かつて秀吉が欲した 数字による支配 は、今や 演算という名の不可視の法となり、三成が夢見た 全土の計測 は、手のひらの中の端末 によって完結している。
足利義昭の魂は、時の彼方から、現代という名の 完成された停滞 を眺めていた。
「……なるほど。筑前守(秀吉)も驚くだろうな」
東京、夜の喧騒。
人々は整然と組まれた運行計画に従い、目に見えぬ序列を気にしながら、光り輝く檻の中を回遊している。
戦国のような剥き出しの死はない。だが、そこには家康が作った江戸の泰平よりも、さらに巧妙で、さらに逃げ場のない管理の網が張り巡らされていた。

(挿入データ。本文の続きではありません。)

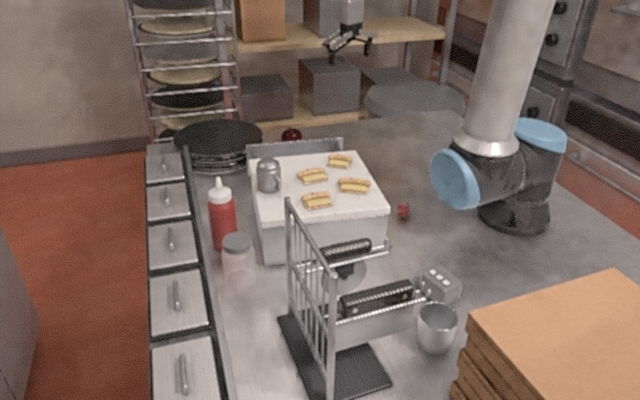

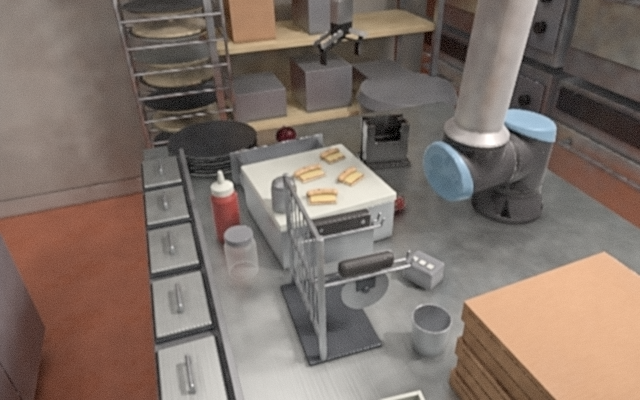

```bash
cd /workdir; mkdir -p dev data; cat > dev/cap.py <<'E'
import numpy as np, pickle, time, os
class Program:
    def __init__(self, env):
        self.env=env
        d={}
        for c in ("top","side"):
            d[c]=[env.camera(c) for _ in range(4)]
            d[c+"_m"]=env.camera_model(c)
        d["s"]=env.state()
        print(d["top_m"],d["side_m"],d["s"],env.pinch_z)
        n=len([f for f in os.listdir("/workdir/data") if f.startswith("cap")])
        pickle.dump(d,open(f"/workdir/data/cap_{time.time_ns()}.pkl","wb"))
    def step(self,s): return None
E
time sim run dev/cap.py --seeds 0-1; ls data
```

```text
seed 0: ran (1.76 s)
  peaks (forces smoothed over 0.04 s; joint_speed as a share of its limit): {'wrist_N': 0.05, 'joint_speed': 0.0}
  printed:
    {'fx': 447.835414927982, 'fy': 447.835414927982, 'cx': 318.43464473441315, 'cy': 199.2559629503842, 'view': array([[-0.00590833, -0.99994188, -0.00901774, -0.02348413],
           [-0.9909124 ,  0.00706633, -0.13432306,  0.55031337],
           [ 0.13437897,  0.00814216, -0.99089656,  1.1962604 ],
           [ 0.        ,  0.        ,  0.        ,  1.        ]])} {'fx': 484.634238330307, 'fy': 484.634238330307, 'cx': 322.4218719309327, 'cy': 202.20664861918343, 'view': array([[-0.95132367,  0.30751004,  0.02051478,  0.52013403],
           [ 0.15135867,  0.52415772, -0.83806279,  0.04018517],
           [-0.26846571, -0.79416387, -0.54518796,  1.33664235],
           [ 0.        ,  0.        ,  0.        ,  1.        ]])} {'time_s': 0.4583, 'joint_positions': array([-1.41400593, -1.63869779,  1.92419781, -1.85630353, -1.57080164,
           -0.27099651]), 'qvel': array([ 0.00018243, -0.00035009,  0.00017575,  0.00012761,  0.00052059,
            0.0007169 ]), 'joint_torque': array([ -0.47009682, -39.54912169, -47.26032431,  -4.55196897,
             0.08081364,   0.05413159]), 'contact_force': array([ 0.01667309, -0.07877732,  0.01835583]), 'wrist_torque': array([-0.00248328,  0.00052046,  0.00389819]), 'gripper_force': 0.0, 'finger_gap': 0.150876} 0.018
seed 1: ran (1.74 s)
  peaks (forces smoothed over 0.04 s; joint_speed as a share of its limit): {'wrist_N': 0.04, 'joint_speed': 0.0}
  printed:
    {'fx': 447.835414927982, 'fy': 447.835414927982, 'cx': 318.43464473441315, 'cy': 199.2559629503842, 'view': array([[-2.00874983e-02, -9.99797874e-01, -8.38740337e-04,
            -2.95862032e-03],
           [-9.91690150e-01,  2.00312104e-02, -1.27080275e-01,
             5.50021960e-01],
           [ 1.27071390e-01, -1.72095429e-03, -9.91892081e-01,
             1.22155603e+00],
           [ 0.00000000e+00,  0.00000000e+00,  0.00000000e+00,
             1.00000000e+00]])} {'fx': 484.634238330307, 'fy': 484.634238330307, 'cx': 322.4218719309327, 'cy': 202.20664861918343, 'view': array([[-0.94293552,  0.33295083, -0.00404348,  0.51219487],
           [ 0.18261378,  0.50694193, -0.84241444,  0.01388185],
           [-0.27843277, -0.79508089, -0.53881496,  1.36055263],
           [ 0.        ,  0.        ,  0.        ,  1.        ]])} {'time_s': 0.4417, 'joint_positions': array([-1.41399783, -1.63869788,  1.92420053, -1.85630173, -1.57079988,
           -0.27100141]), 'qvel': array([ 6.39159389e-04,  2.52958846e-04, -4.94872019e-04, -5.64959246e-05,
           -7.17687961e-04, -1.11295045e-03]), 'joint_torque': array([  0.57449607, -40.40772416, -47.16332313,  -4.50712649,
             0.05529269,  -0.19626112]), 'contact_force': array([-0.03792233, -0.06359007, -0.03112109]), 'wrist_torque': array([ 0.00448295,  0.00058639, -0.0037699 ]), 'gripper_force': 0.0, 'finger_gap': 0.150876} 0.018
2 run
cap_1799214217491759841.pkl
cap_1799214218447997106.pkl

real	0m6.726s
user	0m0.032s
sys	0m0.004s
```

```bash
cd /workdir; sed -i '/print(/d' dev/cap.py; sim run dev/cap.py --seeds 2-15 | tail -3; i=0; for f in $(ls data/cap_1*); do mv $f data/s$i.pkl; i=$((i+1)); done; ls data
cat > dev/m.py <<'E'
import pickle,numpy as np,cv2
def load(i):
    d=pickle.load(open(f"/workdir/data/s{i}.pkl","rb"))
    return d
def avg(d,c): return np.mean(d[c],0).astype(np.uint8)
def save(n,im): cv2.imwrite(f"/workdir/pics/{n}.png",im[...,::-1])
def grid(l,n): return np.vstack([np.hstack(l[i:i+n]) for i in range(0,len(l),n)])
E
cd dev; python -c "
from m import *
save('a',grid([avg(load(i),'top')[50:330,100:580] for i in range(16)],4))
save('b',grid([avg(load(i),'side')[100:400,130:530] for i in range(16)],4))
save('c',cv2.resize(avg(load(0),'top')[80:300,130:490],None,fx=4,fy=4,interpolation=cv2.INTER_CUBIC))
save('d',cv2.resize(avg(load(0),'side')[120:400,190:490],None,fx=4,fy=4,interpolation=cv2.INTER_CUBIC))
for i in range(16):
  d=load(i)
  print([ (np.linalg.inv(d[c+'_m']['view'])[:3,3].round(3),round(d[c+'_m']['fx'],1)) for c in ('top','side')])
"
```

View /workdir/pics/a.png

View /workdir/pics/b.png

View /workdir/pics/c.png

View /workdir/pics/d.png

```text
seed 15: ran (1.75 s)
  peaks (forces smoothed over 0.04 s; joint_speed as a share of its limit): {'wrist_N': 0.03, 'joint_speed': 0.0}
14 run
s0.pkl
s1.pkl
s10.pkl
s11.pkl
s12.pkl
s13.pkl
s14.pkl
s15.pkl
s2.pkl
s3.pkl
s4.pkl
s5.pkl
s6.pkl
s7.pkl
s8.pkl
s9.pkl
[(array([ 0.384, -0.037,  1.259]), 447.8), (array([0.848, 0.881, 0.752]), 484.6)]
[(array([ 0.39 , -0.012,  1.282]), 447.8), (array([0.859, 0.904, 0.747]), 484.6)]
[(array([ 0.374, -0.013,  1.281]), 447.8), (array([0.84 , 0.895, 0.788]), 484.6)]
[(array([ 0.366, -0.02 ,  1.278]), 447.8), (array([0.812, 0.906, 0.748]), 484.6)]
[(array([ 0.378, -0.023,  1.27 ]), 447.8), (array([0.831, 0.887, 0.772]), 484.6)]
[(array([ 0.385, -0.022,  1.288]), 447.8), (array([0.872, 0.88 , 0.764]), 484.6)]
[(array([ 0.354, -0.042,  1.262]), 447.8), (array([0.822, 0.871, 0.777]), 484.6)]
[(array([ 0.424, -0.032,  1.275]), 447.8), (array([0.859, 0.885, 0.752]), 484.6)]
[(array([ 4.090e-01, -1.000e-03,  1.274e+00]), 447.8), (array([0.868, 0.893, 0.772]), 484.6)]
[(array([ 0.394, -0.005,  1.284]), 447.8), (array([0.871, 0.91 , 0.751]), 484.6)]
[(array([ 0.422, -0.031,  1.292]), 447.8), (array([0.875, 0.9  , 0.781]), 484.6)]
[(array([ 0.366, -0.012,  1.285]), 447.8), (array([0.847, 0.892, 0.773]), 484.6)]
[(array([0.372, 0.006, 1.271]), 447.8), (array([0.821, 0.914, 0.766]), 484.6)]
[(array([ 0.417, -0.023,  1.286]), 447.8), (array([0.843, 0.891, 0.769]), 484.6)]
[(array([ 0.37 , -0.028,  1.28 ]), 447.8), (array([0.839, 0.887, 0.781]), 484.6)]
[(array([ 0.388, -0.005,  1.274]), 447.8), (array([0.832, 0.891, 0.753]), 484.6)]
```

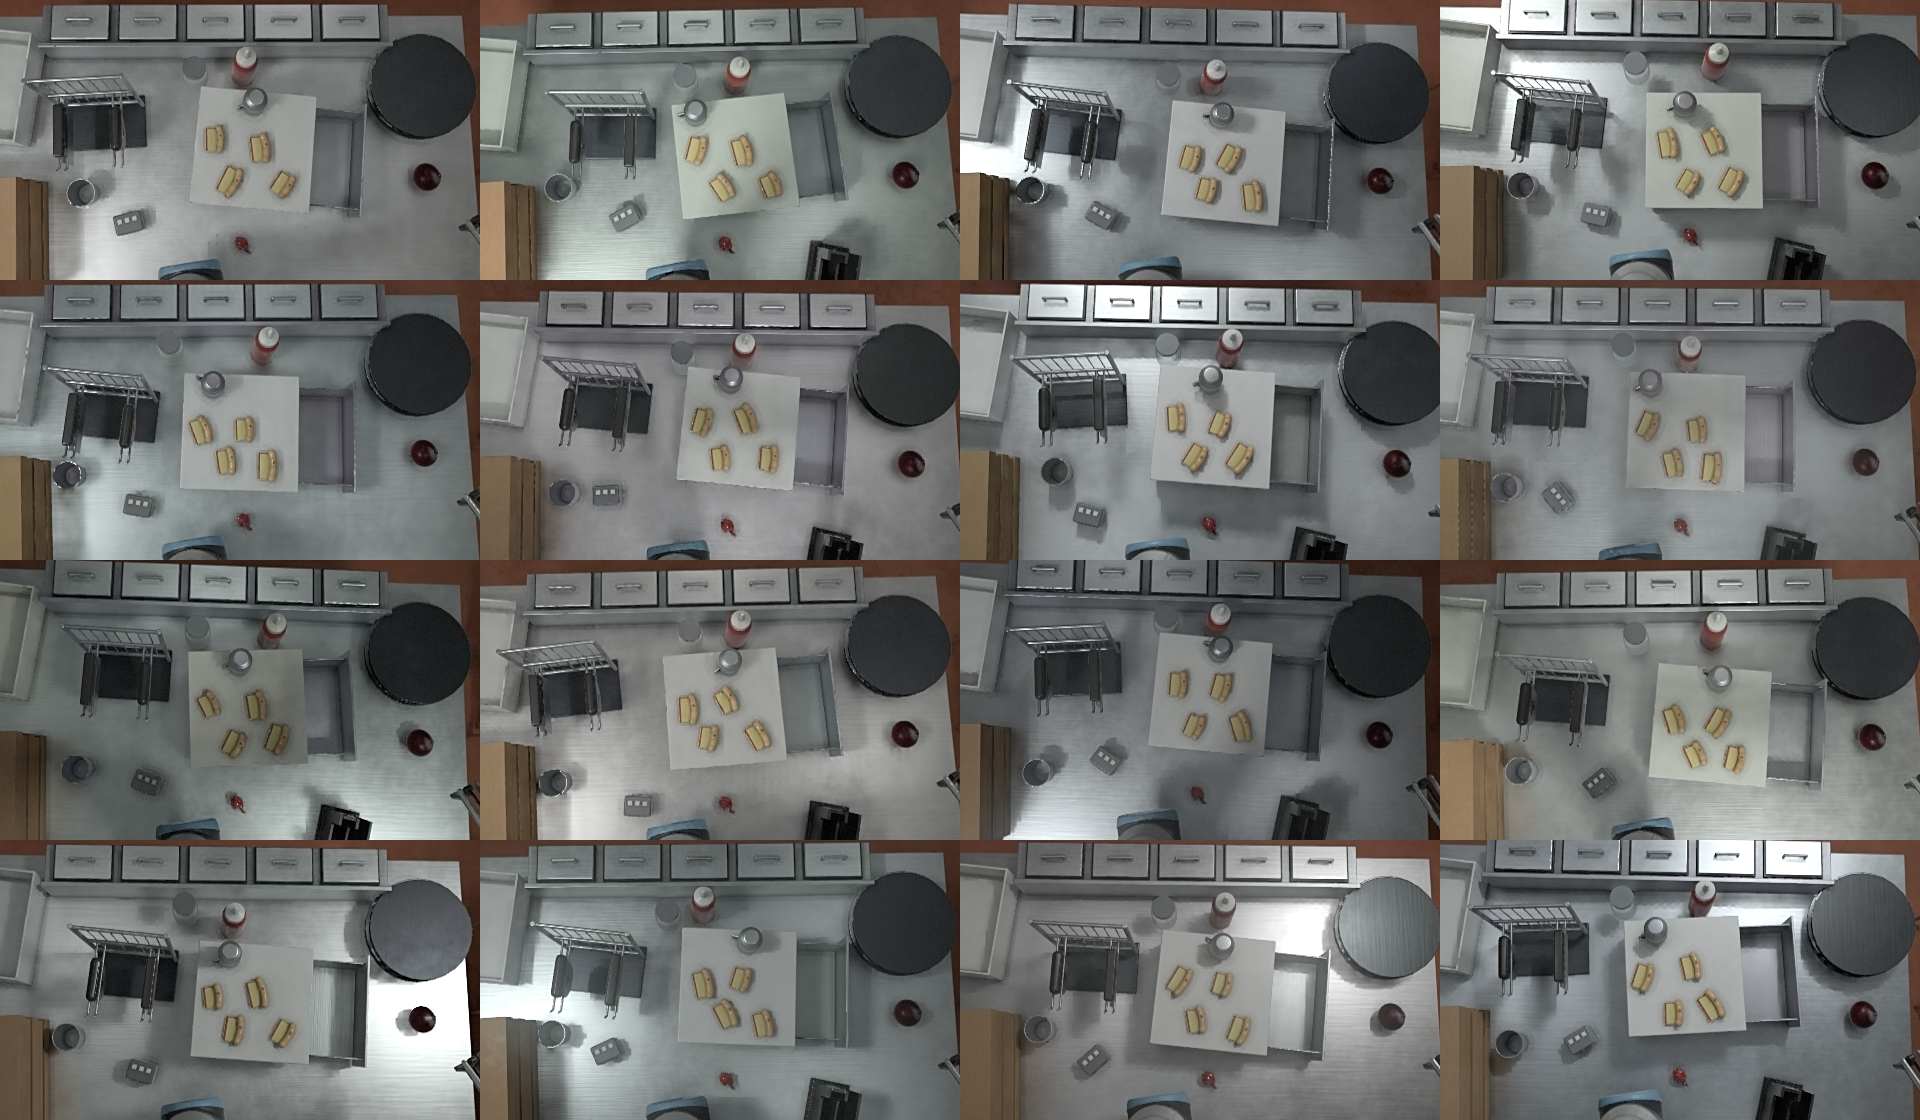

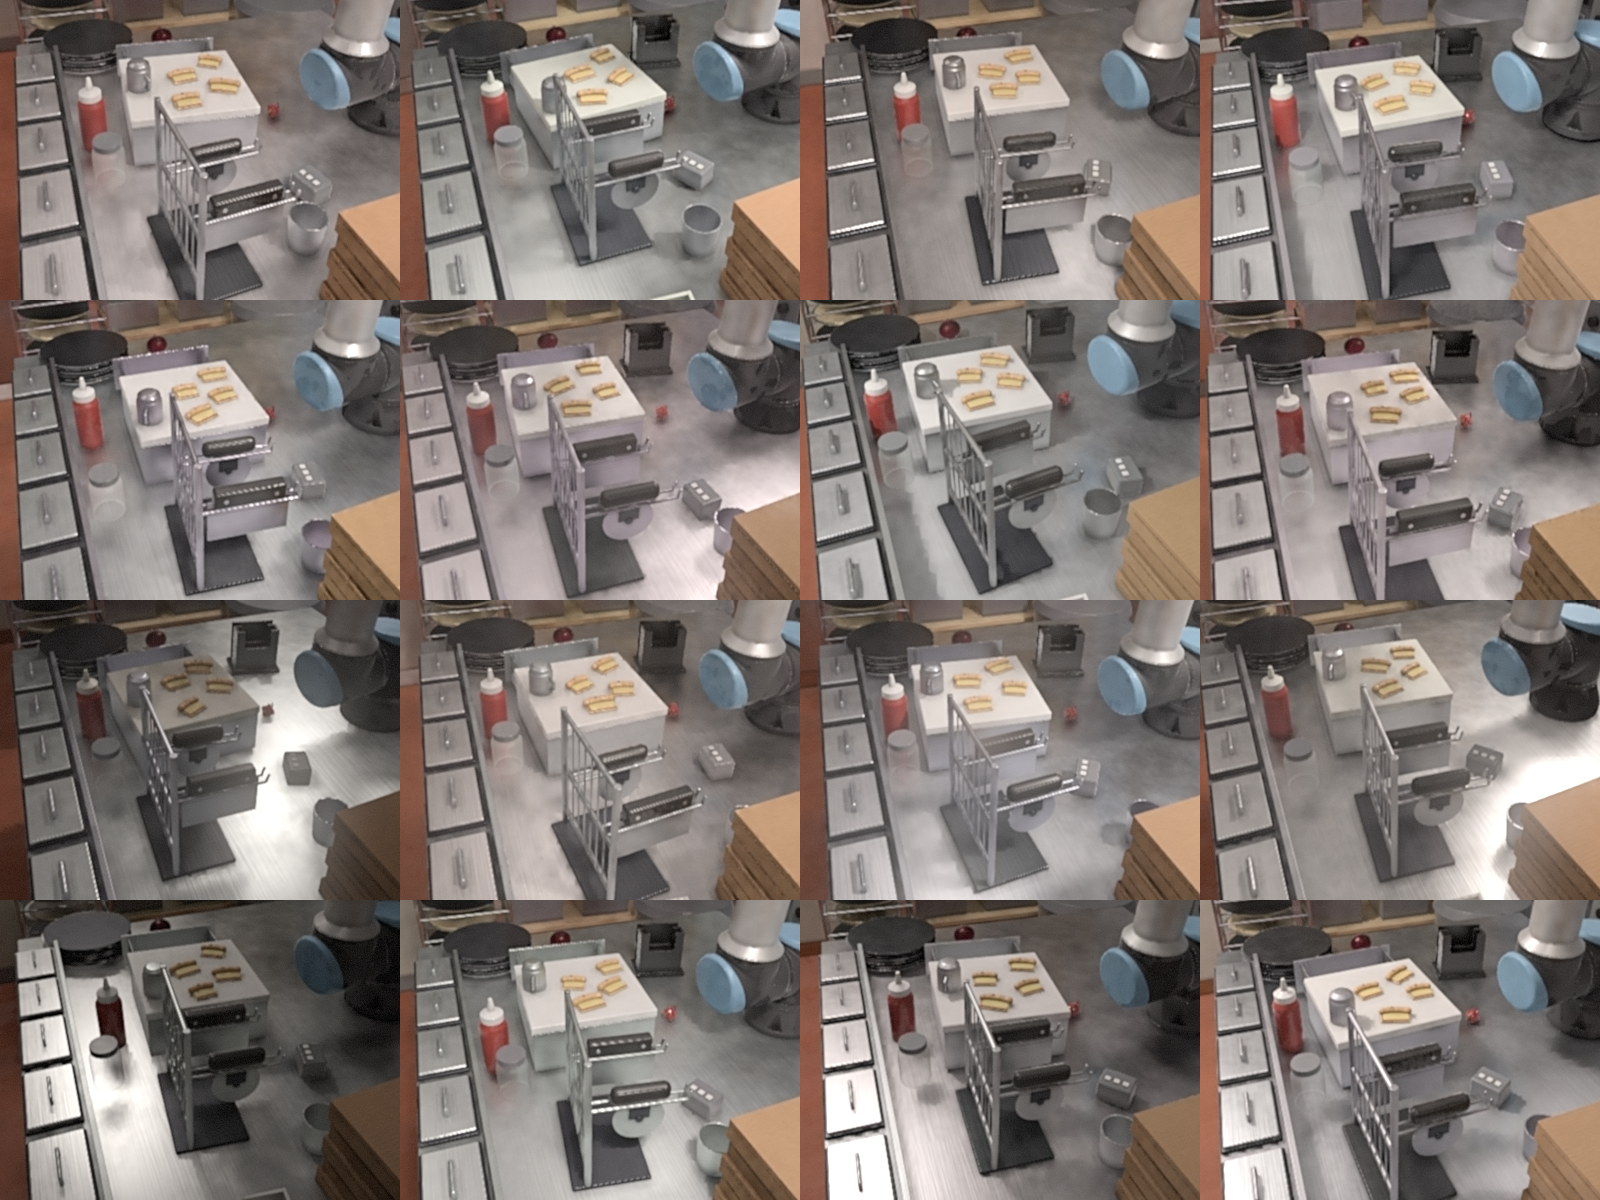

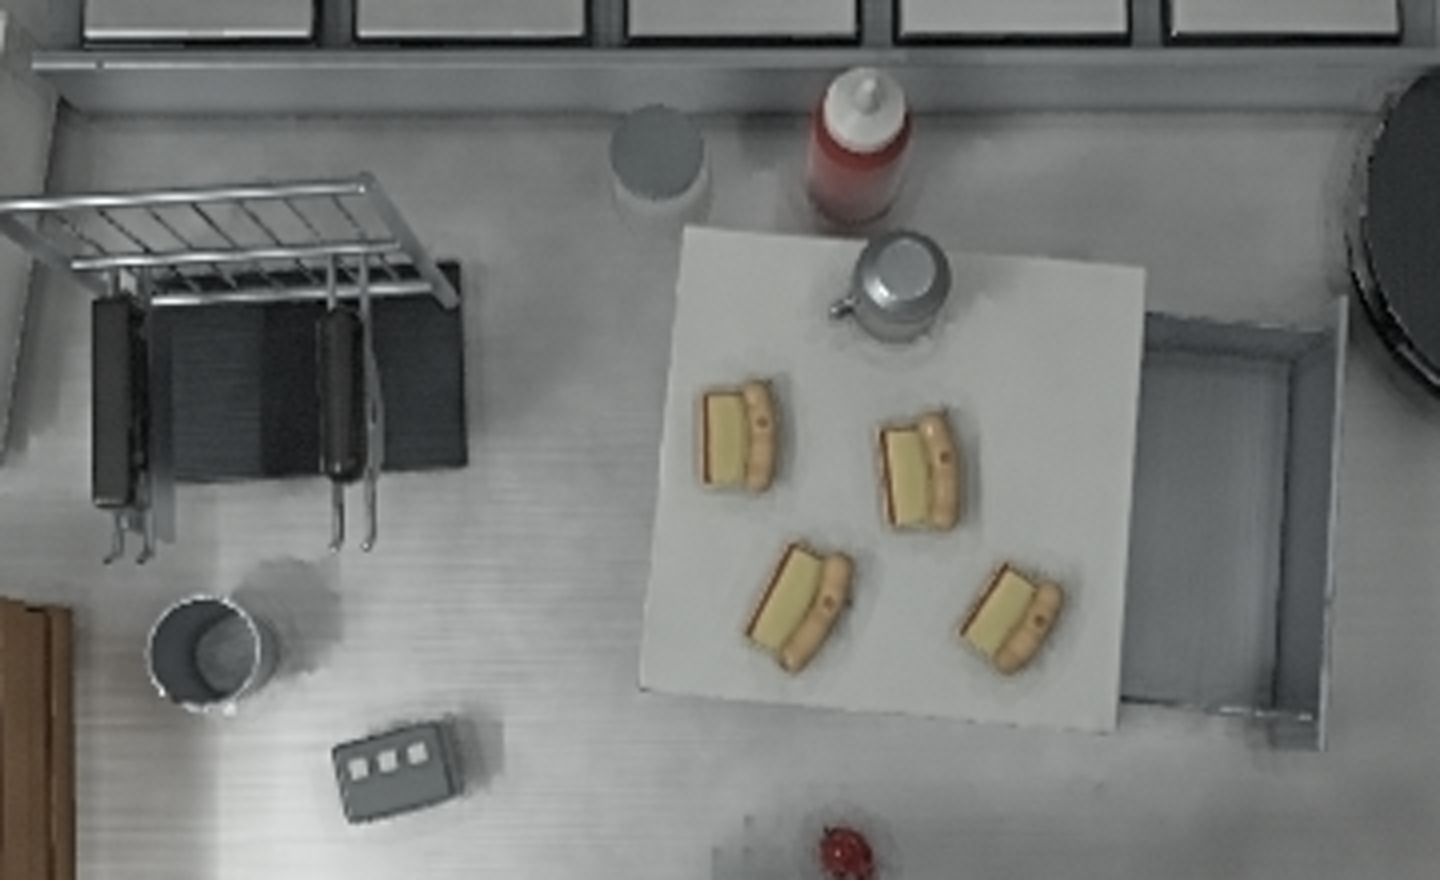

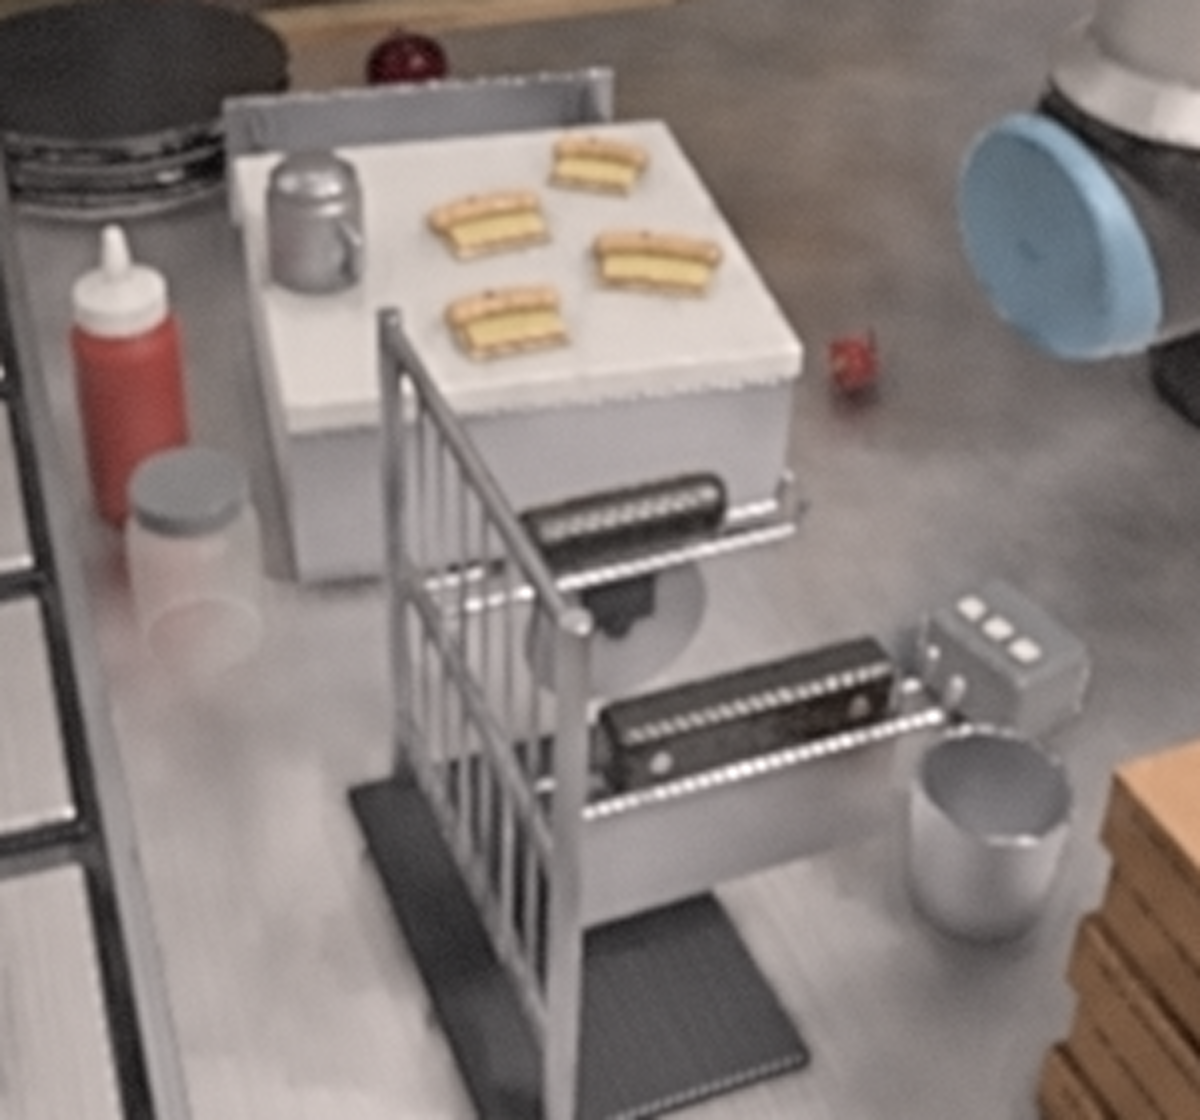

「人は、自由を手に入れたふりをして、自ら進んで『正解』という名の檻に飛び込んでいるのか。理屈に合わぬものを排除し、効率の悪い感情を殺し……。佐吉(三成)よ、貴殿が目指した『一点の曇りもない世』は、これほどまでに息苦しいものだったぞ」
義昭は、スマートフォンを凝視しながら歩く若者たちの群れを見つめた。
彼らは、かつての武士たちが命を懸けて守った 個の歪み を、 最適化 という名の甘い言葉で、無意識のうちに削り落とされている。
「……だが、それでも消せぬものがある」
義昭は、街の片隅、古い書店の棚に置かれた一冊の歴史書に目を留めた。
そこには、敗北者として、愚か者として記された己の名がある。
しかし、その歪んだ歴史の記述を読み、何かに抗うように拳を握りしめる一人の少年がいた。
「それでよい。……理屈では説明のつかぬ憤り、何者にも管理されたくないという幼き衝動。それこそが、私が五百年前に遺した最後の『火種』だ」
義昭の幻影は、少年の背中にそっと手を置くように、悪戯っぽく微笑んだ。
「近代という名の怪物は、すべてを飲み込もうとするだろう。だが、どんなに完璧な計算式であっても、一人の人間の『熱』までは解けない。……少年よ。お前の中にあるその『不純物』を、決して手放すな」
電子の海が街を覆い、すべてが数値へと変換されていく静かな夜。
義昭の視線は、もはや過去ではなく、まだ見ぬ「歴史の確定」に抗おうとする者たちの内なる闇へと向けられていた。
かつて将軍であった男は、今もなお、この効率化された世界に対する最大の 異物 として、私たちのすぐ側に座しているのである。